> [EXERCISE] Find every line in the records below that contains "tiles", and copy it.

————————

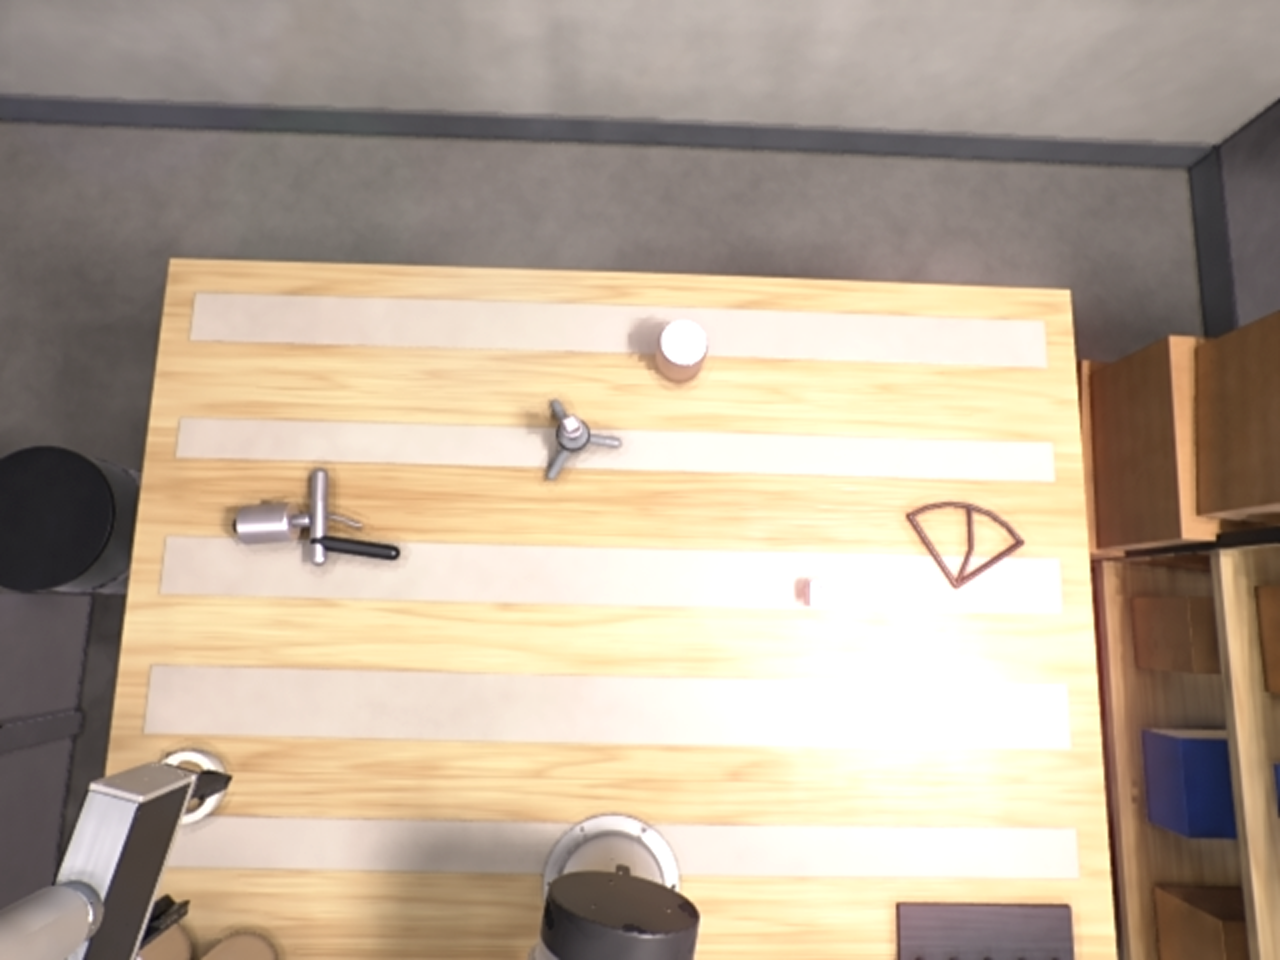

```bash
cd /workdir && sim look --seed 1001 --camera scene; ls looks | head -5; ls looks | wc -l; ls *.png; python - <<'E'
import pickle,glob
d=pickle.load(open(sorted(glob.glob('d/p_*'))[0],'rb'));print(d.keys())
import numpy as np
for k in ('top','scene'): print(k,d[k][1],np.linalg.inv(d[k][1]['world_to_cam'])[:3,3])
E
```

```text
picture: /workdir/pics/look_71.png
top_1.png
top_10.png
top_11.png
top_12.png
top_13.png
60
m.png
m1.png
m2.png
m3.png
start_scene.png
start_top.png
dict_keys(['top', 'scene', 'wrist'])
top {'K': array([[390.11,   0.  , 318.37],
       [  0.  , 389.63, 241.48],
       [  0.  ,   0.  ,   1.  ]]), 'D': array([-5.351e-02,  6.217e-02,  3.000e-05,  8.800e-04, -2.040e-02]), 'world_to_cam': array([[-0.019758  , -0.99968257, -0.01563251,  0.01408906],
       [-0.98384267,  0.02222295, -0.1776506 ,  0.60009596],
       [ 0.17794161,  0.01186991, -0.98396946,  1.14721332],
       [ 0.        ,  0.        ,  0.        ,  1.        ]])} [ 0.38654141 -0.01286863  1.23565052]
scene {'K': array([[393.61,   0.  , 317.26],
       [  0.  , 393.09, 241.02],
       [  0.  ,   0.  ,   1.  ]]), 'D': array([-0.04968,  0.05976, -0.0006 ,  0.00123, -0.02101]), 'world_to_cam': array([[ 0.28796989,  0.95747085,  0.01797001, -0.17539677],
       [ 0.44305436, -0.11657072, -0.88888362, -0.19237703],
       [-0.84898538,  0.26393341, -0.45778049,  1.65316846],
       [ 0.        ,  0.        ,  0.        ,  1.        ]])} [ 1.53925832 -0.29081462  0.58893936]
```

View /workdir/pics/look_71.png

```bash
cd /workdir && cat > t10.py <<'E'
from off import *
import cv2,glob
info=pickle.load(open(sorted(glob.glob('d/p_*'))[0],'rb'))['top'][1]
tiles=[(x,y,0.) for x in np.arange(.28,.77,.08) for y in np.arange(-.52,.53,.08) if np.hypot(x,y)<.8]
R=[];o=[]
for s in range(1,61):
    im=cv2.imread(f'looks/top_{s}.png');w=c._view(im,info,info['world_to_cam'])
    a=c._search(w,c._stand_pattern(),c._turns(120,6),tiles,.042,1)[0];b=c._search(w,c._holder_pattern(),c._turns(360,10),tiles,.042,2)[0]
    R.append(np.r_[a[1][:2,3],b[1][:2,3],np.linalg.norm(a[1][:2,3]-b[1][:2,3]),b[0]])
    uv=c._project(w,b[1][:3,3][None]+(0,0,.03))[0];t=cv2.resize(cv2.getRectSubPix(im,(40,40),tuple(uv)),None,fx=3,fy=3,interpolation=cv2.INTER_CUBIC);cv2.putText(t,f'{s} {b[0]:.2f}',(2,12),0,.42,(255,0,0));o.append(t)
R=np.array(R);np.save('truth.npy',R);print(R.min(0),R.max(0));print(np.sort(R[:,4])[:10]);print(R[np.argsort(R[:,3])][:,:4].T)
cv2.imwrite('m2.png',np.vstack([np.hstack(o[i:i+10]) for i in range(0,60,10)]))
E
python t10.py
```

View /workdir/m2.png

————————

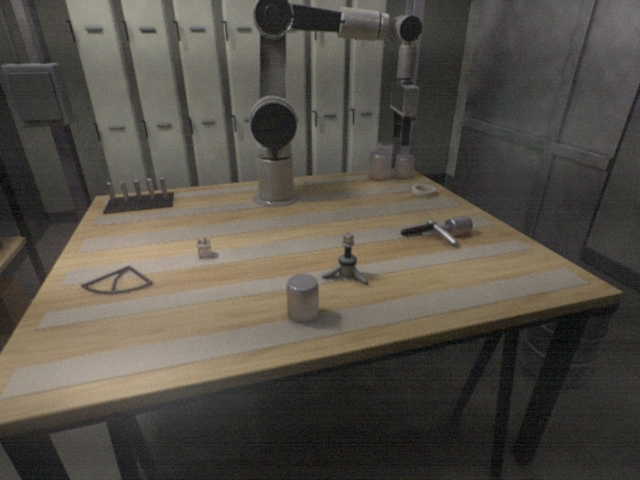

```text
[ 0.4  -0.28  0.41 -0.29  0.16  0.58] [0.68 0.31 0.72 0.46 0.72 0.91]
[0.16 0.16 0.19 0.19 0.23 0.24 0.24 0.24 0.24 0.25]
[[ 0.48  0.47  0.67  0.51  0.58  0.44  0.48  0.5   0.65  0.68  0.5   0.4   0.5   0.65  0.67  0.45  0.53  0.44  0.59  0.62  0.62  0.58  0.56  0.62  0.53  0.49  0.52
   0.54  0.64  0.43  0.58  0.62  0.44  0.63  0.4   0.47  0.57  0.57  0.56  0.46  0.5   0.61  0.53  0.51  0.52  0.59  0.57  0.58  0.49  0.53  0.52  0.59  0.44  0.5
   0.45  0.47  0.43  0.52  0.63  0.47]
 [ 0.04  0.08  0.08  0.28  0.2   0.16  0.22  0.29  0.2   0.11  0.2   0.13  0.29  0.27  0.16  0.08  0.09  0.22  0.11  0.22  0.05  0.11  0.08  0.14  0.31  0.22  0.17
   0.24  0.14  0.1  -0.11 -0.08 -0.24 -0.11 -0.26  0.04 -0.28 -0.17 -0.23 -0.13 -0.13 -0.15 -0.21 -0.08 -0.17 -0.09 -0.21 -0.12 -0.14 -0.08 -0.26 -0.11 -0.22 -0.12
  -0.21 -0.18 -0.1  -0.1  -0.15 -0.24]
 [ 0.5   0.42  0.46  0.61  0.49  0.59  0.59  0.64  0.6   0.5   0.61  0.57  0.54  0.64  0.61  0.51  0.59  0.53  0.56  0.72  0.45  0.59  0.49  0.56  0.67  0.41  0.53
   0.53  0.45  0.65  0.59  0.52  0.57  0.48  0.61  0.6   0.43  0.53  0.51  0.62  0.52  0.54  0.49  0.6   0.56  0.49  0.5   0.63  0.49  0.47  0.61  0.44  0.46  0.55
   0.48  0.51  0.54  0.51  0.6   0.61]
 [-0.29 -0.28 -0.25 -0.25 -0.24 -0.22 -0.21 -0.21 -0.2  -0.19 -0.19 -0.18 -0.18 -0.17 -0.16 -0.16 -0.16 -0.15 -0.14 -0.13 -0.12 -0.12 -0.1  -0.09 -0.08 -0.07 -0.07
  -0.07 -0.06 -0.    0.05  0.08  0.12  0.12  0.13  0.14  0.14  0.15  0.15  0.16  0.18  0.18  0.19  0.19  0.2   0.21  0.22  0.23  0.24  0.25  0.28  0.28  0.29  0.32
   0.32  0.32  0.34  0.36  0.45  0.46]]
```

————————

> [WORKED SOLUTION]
tiles=[(x,y,0.) for x in np.arange(.28,.77,.08) for y in np.arange(-.52,.53,.08) if np.hypot(x,y)<.8]
    a=c._search(w,c._stand_pattern(),c._turns(120,6),tiles,.042,1)[0];b=c._search(w,c._holder_pattern(),c._turns(360,10),tiles,.042,2)[0]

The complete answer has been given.